07. Dezember 43 v.Chr.: Cicero in Formiae ermordet

Stichtag

07. Dezember 43 v.Chr.: Cicero in Formiae ermordet

Als Marcus Tullius Cicero noch ein Kind ist, zieht seine Familie nach Rom. Der Hochbegabte soll eine erstklassige Ausbildung erhalten: Philosophie, Rhetorik, Gerichtspraxis. Doch Cicero gehört nicht zur römischen Elite: Seine Eltern sind Ritter, keine Senats-Adligen. Er ist im Jahr 106 v.Chr. in der Provinz geboren, in dem Appenin-Städtchen Arpinum. Zur Karriere braucht er also Erfolge - und Mut. Im Jahr 80 v. Chr. verteidigt der junge Anwalt einen Mordverdächtigen: Sextus Roscius soll seinen Vater ermordet haben. Cicero weist nach, dass die Täter Günstlinge des Diktators Sulla sind. Roscius wird freigesprochen und Cicero begibt sich aus Vorsicht auf eine Bildungsreise nach Griechenland.

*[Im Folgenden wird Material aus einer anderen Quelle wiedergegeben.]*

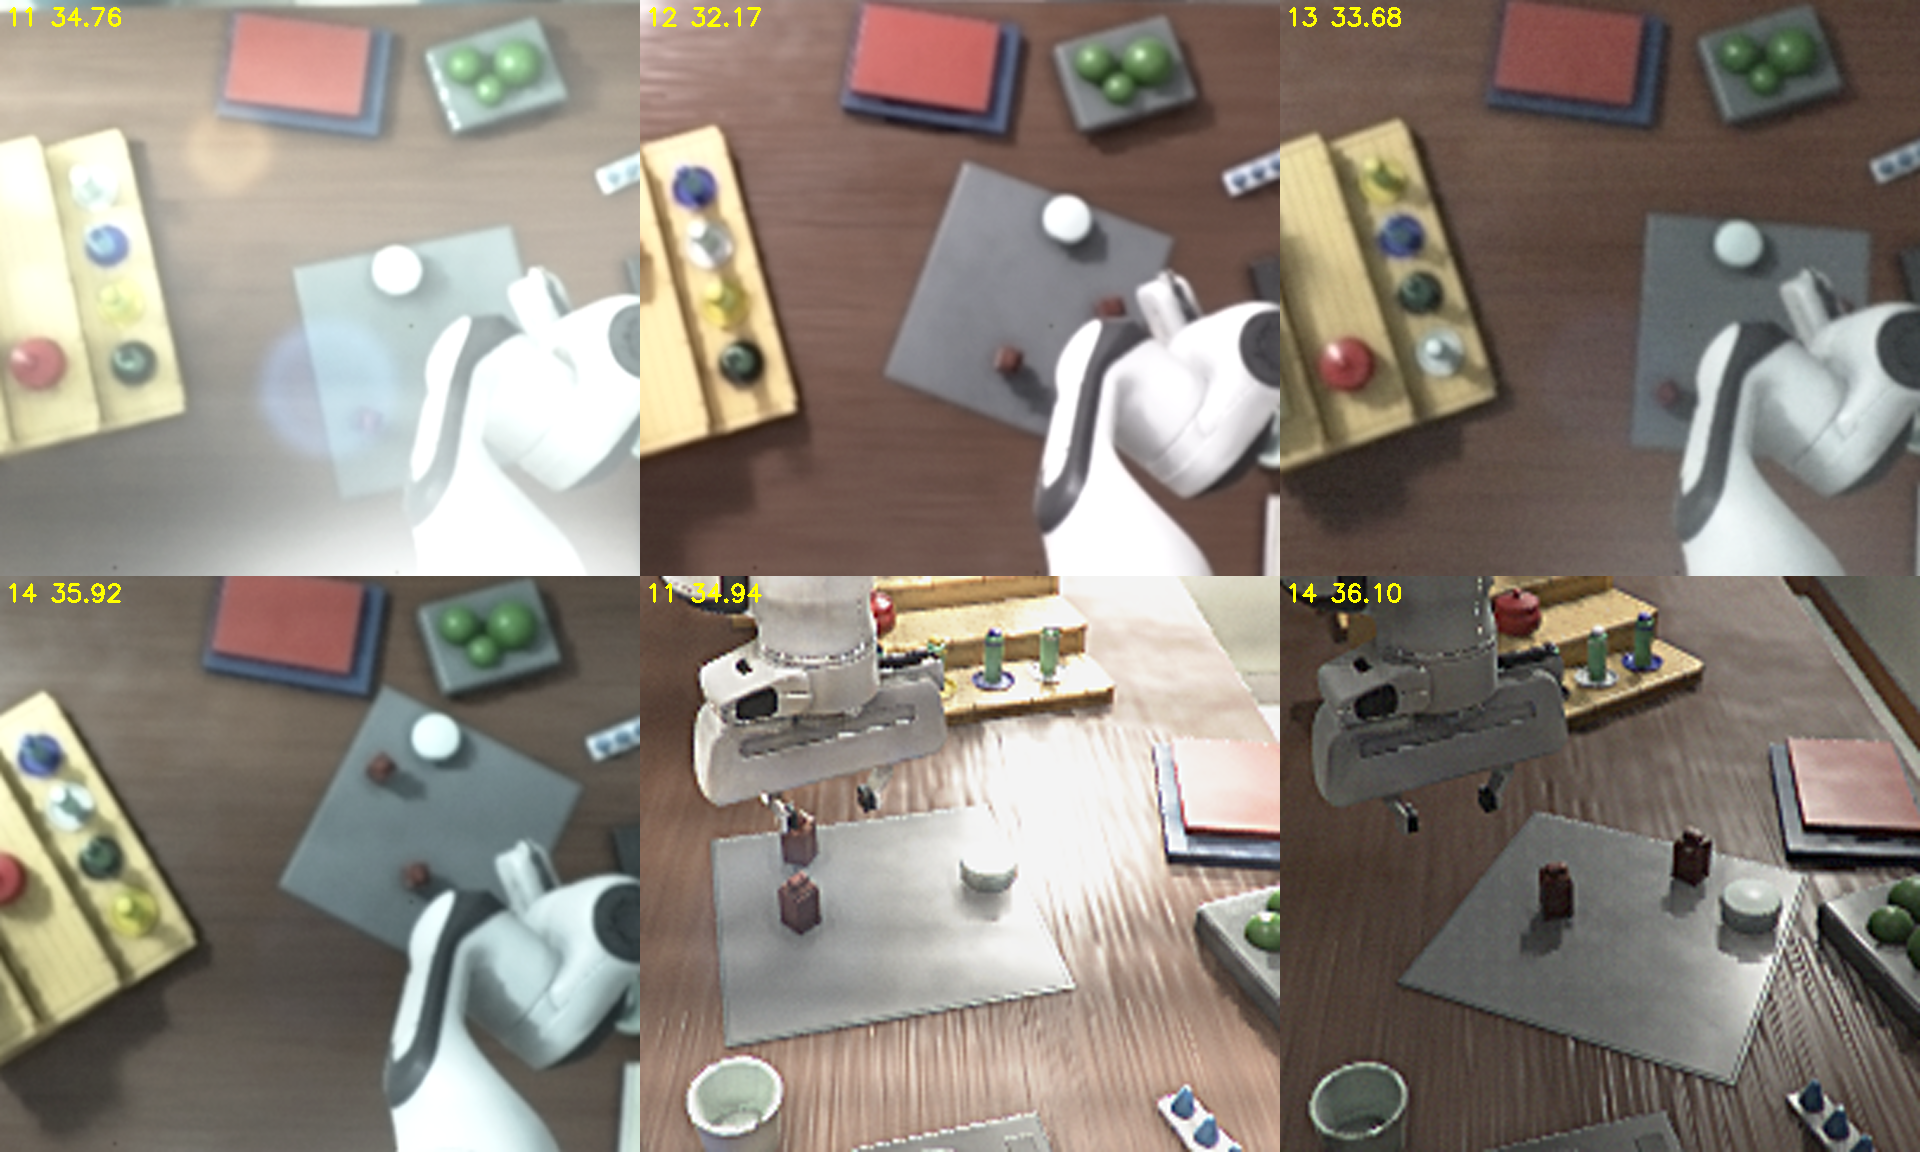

Zurück in Rom, macht Cicero eine steile Karriere. 64 setzt er sich als Kandidat für das Konsulat gegen den Adligen Catilina durch. Als der ein Jahr später eine Art Putsch plant, treibt ihn Cicero mit öffentlichen Reden in die Enge und erreicht Catilinas Hinrichtung. Diesen Sieg verewigt der eitle Cicero in zahlreichen Briefen und Schriften. Seine Aussprüche gegen Catilina werden zu geflügelten Worten: "Quousque tandem" (Wie lange noch?), "O tempora, o mores" (Was für Zeiten, was für Sitten!). Doch je mehr Rom zur Weltmacht wird, desto stärker herrschen die Militärführer. Bald sind es Pompeius und Caesar, die den Republikaner Cicero ins Exil aufs Land drängen. Der Redner verlegt sich aufs Schreiben: In seinen Werken formuliert er sein Ideal eines moralischen Rechtsstaates und prägt die lateinische Schriftsprache. Die neuen starken Männer verachtet Cicero: "Erbärmliche Subjekte" seien sie, denen Gewaltherrschaft und persönliche Interessen mehr gälten als das Wohlergehen des Staates.

Als Caesar Alleinherrscher wird, geht er mit Cicero gnädig um. Der Schriftsteller hat kein politisches Gewicht mehr. Auch an der Verschwörung gegen Caesar ist er nicht beteiligt. Als Caesar im März 44 v.Chr. ermordet wird, hofft Cicero auf die Wiederherstellung der Republik - vergebens. Caesars Thronerben, Antonius und Octavian, stehen schon als Rivalen bereit. Wieder wird Cicero der italienische Boden zu heiß. Er verzieht sich auf ein Landgut bei Formiae am Meer. In der Nacht zum 7. Dezember 43 v.Chr., auf dem Weg zu einem Schiff, das ihn nach Griechenland bringen soll, überfallen ihn Soldaten des Antonius. Hauptmann Herennius versetzt Cicero den Todesstoß. Antonius lässt Hände und Kopf seines Opfers auf dem Forum in Rom zur Schau stellen. Die Republik ist endgültig untergegangen.